M. Vander Woude a également rejeté les craintes des médecins d’être poursuivis en justice et a exprimé des doutes quant au fait que les obstétriciens quittent réellement l’État. « Je ne vois aucun médecin poursuivi en justice », a-t-il déclaré, ajoutant : « Montrez-moi les médecins qui sont partis ».

Au cours de sa session de 2023, la législature a précisé que l’interruption d’une grossesse extra-utérine ou d’une grossesse molaire, une complication rare, ne serait pas définie comme un avortement – ​​une décision qui a codifié une décision de la Cour suprême de l’Idaho. Les législateurs ont également supprimé une disposition de défense positive.

Mais les législateurs ont refusé de prolonger le mandat du Comité d’examen de la mortalité maternelle de l’État, un groupe d’experts auquel faisait partie le Dr Gustafson et qui enquêtait sur les décès liés à la grossesse. L’Idaho Freedom Foundation, un groupe conservateur, a témoigné contre cette mesure et l’a ensuite qualifiée de « « gaspillage inutile de l’argent des contribuables » — même si le coût annuel, environ 15 000 $, a été assumé par le gouvernement fédéral.

C’était un pont trop loin pour le Dr Amelia Huntsberger, l’obstétricienne de l’Idaho qui a contribué à la création du panel en 2019. Elle a récemment déménagé dans l’Oregon. « L’Idaho se décrit comme un « État pro-vie », mais la législature de l’Idaho ne se soucie pas de la mort des mères », a-t-elle déclaré.

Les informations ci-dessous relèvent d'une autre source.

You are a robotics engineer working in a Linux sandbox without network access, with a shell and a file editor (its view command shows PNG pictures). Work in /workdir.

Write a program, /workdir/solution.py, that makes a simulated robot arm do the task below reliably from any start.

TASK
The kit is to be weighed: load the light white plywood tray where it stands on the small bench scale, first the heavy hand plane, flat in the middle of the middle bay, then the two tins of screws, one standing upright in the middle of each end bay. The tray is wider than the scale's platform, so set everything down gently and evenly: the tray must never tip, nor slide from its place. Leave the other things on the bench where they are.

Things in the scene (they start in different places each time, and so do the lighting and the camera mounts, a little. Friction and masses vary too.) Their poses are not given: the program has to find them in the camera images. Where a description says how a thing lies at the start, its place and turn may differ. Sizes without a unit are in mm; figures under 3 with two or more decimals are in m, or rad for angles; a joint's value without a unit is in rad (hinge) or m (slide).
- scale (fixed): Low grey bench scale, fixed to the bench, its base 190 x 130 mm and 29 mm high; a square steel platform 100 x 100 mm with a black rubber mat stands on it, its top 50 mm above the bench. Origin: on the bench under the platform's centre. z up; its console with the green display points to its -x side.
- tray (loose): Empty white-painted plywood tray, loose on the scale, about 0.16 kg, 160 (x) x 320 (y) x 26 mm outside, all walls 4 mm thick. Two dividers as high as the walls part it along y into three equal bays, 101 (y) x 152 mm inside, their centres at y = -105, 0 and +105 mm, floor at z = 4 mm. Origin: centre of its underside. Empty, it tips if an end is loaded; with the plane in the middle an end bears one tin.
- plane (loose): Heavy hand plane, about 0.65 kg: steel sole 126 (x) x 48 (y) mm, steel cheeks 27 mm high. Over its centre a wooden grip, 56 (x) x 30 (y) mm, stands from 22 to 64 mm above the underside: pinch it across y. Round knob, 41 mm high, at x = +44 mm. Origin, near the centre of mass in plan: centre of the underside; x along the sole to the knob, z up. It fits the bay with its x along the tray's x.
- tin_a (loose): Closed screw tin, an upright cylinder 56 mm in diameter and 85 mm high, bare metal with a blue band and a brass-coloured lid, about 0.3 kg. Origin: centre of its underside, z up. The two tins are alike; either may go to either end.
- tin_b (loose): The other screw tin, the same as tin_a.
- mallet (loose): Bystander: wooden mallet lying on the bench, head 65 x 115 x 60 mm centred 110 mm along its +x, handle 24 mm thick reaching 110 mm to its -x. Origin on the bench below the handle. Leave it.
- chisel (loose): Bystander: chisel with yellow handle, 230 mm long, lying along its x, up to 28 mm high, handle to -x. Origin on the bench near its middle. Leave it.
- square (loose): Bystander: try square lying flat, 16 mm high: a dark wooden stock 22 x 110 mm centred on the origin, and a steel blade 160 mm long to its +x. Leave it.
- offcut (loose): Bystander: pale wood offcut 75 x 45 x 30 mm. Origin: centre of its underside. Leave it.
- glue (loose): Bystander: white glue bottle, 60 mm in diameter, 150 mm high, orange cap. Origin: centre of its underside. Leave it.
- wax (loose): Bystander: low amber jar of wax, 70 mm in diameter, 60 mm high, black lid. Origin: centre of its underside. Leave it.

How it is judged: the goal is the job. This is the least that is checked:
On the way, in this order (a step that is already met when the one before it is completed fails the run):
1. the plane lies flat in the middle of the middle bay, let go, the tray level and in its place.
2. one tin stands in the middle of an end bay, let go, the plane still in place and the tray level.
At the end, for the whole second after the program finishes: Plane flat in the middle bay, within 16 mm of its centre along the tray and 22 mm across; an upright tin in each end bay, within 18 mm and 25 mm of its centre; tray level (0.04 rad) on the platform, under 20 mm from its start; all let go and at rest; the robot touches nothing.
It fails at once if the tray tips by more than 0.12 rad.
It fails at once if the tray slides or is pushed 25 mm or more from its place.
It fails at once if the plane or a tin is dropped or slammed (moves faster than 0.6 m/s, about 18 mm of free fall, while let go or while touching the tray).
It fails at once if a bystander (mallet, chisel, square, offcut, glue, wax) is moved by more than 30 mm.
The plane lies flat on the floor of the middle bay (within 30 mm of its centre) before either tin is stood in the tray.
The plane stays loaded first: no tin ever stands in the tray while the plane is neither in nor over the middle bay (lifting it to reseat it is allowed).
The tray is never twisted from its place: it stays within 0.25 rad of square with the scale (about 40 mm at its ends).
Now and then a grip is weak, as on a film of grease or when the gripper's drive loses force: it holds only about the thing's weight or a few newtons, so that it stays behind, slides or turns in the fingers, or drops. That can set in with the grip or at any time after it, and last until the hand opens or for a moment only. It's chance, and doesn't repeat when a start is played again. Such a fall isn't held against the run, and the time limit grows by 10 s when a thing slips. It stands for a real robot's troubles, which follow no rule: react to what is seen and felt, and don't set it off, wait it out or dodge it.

Plus important encore, le législateur a rejeté une priorité absolue du Dr Gustafson et d’autres dans son domaine : modifier la loi de l’État afin que les médecins puissent pratiquer des avortements lorsque la santé – et pas seulement la vie – de la mère est en danger. C’en était presque trop pour le Dr Gustafson. Elle adore vivre dans l’Idaho, a-t-elle dit. Mais lorsqu’on lui a demandé si elle avait pensé à partir, sa réponse a été rapide : « Tous les jours ».